I probed the wires for the crank sensor and when cranking I get pulses of 500mv, so seems like the crank sensor is not the problem. Right now I can't think of anything else that would give no spark.
The weird part is I don't get cranking signal with the cam sensor unplugged. |
If your get 200+ rpms through the OBD-II, then the ECU is reading the crank and cam sensors correctly.
Replace one of the injectors with a noid light, check if it blinks during cranking. If it doesn't, check if one of the two wires has spark. If it does but the noid light doesn't blink, you probably have an immobilizer issue. Hookup a bulb to the immobilizer's light output, and check if it goes on for 1 second when you switch the ignition on. I assume the coil antenna is connected to the module, and you have the key inside the antenna. And of course the module is connected to the ECU. |
When I switch the key ON, the immobilizer light in the cluster comes on and stays on.

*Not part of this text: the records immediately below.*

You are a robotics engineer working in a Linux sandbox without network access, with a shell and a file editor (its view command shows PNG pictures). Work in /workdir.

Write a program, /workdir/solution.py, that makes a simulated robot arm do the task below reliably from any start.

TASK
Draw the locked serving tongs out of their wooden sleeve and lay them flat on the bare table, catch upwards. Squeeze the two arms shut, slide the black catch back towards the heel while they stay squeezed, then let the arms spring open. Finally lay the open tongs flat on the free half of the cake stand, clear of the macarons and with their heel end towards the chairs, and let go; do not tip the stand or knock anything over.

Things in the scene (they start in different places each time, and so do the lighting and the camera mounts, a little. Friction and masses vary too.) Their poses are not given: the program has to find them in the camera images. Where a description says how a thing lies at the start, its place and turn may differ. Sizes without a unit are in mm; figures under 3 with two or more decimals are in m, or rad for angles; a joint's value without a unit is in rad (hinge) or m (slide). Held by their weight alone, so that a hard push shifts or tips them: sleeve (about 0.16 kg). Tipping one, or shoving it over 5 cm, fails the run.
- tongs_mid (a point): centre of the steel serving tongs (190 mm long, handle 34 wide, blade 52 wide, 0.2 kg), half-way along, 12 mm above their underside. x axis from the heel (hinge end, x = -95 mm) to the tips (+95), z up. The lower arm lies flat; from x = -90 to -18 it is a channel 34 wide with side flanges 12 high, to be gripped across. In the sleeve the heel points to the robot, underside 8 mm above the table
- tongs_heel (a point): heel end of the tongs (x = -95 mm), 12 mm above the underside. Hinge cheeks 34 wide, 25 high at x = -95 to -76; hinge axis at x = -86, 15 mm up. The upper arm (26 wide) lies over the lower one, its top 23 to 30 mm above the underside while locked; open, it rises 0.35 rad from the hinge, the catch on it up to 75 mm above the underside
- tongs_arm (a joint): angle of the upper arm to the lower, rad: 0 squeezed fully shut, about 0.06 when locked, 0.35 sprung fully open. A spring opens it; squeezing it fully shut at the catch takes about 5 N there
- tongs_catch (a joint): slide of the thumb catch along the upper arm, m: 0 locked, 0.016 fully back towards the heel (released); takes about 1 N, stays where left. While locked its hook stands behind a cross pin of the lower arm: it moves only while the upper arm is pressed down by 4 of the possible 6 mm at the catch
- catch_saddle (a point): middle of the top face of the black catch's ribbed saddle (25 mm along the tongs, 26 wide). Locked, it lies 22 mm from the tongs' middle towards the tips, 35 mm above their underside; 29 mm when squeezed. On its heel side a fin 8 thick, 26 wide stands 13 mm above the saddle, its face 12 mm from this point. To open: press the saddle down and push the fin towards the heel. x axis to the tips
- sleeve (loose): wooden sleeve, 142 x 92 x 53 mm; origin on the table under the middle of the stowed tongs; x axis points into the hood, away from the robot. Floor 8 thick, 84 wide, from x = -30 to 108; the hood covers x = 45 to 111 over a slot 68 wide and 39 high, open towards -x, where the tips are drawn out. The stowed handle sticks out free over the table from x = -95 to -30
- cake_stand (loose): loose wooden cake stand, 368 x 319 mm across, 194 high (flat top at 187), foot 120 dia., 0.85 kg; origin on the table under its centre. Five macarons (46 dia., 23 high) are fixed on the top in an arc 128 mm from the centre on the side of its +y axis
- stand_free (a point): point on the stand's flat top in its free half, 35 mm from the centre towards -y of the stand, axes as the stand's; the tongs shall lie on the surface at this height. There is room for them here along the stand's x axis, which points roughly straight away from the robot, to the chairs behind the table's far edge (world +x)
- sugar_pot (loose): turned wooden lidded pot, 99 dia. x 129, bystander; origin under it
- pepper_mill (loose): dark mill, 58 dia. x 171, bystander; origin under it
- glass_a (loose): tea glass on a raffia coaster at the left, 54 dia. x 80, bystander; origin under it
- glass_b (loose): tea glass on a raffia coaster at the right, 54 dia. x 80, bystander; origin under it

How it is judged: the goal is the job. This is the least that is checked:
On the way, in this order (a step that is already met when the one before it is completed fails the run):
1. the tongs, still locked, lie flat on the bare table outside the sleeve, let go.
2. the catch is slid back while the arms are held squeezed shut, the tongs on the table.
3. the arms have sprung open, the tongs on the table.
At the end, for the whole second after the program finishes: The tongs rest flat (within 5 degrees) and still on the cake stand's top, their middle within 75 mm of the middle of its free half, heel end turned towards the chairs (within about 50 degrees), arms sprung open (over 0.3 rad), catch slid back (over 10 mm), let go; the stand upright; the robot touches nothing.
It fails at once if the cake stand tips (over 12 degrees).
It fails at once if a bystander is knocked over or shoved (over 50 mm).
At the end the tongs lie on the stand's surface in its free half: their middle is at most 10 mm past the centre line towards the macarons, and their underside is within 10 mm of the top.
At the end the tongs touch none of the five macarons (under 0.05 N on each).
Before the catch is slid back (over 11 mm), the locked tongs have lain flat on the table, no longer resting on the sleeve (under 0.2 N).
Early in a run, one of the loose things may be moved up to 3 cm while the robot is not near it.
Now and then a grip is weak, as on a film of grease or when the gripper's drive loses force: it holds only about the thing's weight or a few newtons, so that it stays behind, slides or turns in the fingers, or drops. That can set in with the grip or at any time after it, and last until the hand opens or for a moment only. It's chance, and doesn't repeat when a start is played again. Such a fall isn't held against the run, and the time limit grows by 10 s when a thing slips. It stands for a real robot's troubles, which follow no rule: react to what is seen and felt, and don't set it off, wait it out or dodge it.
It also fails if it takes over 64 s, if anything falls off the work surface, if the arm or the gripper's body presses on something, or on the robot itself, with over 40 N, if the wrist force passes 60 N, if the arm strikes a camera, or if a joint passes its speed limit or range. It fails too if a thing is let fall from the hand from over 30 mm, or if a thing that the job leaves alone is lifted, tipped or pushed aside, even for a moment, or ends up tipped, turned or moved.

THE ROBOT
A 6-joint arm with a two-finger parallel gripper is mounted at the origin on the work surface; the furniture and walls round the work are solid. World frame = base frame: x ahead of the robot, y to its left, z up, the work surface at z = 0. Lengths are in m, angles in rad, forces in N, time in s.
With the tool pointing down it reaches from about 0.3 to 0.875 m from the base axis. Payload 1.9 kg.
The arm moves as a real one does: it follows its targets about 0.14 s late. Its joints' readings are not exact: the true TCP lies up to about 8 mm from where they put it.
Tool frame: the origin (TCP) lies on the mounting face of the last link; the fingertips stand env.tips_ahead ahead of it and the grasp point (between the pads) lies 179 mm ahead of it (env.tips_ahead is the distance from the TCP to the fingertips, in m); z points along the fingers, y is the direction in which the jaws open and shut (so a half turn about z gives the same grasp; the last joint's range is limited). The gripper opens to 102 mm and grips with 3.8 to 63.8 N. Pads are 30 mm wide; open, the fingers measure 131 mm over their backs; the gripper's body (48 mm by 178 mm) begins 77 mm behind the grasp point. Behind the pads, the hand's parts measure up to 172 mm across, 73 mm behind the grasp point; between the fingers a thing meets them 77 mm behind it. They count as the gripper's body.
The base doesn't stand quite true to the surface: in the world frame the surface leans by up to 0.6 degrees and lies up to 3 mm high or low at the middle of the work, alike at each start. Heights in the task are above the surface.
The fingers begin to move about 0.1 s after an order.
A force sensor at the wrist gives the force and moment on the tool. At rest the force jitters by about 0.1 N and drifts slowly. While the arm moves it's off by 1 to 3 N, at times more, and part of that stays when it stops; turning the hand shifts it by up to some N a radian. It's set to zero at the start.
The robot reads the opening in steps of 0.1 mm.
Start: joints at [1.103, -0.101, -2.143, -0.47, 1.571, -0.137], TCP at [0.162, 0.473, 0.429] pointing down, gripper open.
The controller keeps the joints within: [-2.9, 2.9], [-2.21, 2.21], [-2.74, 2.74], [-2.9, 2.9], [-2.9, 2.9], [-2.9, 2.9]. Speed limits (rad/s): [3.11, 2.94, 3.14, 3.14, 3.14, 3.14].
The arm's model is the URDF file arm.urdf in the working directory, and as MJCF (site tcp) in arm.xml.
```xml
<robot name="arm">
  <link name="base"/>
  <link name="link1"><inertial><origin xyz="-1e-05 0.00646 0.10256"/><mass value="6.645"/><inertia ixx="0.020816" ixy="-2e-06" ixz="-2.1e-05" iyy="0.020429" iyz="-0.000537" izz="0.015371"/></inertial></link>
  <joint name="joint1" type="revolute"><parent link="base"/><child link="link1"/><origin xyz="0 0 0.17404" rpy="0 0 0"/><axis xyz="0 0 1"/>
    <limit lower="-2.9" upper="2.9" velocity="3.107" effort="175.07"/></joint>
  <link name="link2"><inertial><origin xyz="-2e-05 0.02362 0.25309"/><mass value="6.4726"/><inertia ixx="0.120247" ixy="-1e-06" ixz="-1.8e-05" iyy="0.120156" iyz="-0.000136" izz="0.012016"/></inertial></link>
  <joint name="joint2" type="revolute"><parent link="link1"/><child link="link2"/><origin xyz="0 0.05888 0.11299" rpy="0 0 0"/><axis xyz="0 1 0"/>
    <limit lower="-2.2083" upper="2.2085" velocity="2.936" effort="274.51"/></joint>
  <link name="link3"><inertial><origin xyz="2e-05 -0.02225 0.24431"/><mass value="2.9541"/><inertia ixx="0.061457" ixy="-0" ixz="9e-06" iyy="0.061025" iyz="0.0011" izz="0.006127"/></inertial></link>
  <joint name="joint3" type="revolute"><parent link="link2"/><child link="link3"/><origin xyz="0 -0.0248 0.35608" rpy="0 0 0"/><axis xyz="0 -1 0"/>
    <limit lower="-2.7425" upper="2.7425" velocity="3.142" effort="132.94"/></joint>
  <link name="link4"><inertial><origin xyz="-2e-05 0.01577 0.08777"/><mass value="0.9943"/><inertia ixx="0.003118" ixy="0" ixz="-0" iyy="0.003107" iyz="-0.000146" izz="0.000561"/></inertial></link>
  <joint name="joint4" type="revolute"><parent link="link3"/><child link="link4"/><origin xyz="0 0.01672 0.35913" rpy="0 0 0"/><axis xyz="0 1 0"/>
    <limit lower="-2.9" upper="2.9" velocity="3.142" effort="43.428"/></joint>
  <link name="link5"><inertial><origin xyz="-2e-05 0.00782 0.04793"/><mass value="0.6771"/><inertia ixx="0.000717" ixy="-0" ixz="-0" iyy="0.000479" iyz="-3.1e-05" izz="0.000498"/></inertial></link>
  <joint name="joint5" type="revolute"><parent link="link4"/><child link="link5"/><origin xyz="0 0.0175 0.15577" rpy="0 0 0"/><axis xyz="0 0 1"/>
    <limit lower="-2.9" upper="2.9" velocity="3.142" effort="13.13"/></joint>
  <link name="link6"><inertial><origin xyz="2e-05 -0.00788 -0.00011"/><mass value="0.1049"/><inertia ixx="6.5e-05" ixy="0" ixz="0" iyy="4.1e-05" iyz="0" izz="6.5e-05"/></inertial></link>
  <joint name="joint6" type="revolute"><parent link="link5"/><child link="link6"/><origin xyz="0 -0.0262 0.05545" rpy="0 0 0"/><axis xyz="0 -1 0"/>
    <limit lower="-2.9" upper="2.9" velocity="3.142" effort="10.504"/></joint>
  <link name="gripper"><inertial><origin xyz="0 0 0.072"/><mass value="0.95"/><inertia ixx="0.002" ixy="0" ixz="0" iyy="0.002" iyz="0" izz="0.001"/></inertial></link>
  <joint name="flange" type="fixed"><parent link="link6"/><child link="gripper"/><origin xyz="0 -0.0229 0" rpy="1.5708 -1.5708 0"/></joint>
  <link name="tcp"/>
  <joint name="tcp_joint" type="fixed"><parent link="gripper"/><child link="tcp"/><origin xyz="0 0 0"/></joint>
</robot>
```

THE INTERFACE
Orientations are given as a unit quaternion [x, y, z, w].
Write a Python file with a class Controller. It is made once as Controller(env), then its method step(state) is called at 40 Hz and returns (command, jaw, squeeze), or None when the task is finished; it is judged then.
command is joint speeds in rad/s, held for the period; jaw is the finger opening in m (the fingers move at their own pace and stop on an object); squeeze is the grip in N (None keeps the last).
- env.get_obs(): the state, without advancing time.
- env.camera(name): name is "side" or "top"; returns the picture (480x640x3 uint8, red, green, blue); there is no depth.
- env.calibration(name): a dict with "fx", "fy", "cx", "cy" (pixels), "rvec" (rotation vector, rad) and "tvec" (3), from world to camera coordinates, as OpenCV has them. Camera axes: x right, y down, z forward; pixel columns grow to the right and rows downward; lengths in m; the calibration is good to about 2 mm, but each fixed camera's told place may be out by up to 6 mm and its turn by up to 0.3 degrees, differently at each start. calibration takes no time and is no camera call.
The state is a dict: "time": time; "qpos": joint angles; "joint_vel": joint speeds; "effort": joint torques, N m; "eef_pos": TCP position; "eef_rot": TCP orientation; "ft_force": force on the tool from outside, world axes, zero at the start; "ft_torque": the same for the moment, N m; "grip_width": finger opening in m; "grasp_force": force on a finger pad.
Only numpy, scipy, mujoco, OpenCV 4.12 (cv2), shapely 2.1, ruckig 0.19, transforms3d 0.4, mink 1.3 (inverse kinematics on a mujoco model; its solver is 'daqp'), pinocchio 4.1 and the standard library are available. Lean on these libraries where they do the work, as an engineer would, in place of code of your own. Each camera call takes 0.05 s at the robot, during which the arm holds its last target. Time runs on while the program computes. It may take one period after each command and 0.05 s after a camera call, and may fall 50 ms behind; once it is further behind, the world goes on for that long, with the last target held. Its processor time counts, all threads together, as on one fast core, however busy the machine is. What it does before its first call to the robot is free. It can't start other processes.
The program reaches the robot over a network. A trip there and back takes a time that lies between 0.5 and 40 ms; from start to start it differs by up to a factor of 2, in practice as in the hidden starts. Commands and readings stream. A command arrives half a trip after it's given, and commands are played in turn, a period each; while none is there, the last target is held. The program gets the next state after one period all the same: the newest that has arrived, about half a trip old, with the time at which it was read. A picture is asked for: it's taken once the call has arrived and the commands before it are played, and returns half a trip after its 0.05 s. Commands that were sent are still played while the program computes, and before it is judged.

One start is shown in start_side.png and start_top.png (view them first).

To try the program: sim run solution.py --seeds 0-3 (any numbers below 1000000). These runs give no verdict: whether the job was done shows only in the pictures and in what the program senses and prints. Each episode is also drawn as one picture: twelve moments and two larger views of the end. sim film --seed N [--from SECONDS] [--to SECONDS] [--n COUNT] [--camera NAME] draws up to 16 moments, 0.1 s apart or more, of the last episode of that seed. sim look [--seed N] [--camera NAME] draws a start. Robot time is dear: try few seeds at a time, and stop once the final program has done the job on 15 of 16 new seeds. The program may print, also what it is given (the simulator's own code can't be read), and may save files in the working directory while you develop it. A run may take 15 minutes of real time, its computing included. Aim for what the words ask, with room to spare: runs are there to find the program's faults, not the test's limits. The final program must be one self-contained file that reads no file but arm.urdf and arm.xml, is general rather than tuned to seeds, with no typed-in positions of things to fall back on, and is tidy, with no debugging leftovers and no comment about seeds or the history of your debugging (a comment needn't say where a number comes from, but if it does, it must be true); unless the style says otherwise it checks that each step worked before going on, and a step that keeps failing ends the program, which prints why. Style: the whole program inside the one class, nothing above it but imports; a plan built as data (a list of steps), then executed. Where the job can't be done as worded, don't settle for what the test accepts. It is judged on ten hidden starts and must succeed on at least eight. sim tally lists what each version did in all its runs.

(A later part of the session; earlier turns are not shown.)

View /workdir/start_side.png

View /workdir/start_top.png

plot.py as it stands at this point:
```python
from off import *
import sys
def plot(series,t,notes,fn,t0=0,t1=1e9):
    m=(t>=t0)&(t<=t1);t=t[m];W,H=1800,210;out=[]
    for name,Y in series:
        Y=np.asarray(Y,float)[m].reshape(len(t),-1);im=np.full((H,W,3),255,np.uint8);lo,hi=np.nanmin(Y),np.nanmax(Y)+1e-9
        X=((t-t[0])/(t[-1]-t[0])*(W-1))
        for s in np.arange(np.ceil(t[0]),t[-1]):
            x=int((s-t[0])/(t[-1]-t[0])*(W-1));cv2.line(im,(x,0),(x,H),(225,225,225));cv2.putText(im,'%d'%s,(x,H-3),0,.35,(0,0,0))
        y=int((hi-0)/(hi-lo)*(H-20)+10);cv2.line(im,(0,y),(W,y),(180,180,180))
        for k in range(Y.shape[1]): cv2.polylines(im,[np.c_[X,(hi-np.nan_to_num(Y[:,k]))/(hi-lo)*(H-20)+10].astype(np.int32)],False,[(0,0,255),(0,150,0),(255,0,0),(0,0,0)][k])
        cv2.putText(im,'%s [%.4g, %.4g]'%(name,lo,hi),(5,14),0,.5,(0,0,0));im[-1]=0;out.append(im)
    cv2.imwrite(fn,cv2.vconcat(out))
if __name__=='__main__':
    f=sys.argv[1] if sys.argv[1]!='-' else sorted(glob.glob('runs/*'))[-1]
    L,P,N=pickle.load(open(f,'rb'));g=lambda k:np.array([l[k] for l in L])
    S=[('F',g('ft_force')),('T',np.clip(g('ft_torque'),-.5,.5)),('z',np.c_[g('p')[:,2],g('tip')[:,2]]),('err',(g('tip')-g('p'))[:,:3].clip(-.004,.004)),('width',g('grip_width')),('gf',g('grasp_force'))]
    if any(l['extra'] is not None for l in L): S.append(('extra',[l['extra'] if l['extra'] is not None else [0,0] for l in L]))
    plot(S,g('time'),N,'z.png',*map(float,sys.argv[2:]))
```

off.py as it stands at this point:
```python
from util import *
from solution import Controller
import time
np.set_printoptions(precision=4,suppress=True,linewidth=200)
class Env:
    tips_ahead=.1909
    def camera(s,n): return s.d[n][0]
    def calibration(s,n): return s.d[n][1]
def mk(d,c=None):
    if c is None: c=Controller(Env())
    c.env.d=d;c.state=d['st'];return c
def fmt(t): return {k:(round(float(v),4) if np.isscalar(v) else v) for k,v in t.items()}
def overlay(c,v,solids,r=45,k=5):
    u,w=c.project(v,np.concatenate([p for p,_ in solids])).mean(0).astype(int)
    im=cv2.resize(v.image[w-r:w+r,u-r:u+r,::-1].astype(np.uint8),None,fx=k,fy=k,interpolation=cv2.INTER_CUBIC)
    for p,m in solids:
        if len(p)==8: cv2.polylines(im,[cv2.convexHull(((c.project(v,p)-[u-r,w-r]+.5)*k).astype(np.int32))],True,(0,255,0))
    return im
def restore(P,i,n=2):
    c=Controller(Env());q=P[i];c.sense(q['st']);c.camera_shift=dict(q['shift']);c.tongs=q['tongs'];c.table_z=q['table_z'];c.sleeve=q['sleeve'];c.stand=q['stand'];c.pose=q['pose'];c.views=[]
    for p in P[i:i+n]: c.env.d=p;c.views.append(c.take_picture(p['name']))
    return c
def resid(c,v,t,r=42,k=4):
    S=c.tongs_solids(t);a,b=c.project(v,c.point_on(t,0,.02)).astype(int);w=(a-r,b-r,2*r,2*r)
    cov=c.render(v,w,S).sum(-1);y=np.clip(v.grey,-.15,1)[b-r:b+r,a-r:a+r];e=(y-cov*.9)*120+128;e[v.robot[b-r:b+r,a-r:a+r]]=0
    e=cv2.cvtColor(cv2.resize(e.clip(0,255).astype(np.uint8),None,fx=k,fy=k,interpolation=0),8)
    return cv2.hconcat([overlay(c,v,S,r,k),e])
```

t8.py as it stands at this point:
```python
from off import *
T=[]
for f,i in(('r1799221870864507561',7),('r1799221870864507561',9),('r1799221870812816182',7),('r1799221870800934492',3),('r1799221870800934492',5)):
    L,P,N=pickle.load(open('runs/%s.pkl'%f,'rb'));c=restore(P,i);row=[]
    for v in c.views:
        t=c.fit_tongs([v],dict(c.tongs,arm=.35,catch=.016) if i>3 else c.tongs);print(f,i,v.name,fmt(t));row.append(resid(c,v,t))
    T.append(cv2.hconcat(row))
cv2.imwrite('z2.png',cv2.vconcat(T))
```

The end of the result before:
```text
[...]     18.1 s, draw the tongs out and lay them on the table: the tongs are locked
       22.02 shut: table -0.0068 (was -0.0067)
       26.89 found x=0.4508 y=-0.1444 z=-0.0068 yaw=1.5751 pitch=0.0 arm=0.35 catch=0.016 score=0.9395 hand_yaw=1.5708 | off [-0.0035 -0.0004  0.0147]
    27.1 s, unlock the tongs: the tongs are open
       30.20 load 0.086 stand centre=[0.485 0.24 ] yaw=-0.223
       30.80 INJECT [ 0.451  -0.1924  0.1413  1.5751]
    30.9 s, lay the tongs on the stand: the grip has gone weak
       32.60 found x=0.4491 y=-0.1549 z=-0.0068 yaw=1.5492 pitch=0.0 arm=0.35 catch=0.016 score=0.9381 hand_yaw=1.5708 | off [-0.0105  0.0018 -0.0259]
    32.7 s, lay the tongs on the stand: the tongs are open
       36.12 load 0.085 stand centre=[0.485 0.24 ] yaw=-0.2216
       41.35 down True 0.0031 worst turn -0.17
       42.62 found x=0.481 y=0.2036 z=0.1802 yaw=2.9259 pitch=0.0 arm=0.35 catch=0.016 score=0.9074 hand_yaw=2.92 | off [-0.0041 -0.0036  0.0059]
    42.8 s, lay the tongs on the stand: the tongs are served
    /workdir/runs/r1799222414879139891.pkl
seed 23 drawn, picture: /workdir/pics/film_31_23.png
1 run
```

With my first ECU set it would come on for a second and blink three times and repeat, for DTC 03. Indicating it wasn't reading the key, so I bought a working ECU set. I have yet to have ANY spark at all out of this engine. Okay, after some more troubleshooting. First thing I found out was that the scanner does NOT show cranking when the CKP is unplugged. So that means the CKP is doing something. After that I went through checking grounds, and found that the signal wire for the coils are GROUNDED, all the time. So I unplugged the ECU and the ground goes away, so that means the ECU is sending a ground signal all the time? The actual ground for the coils is still good. Third thing, I am not getting any injector pulse, but I am getting voltage.. I started looking at the difference between the 01 and 03 wiring harness and there are a few differences. First big one is that there is a wire that comes of the main relay and goes straight into the ECU on the 03, the 01 wiring does NOT have that wire in that spot. Instead that same color wire comes from a rollover valve and goes into a different spot on the ECU. If you feel like being a nice person and helping out but don't understand what I am saying; here is the two diagrams I am studying. http://www.mellens.net/mazda/mazda_m...001_wiring.pdf http://www.mellens.net/mazda/mazda_m...003_wiring.pdf It's pin 3E and 3H that are the messy ones. Let me know what you guys think. |
Is the wiring harness from a '01 and the new ECU/immo/key from a '03?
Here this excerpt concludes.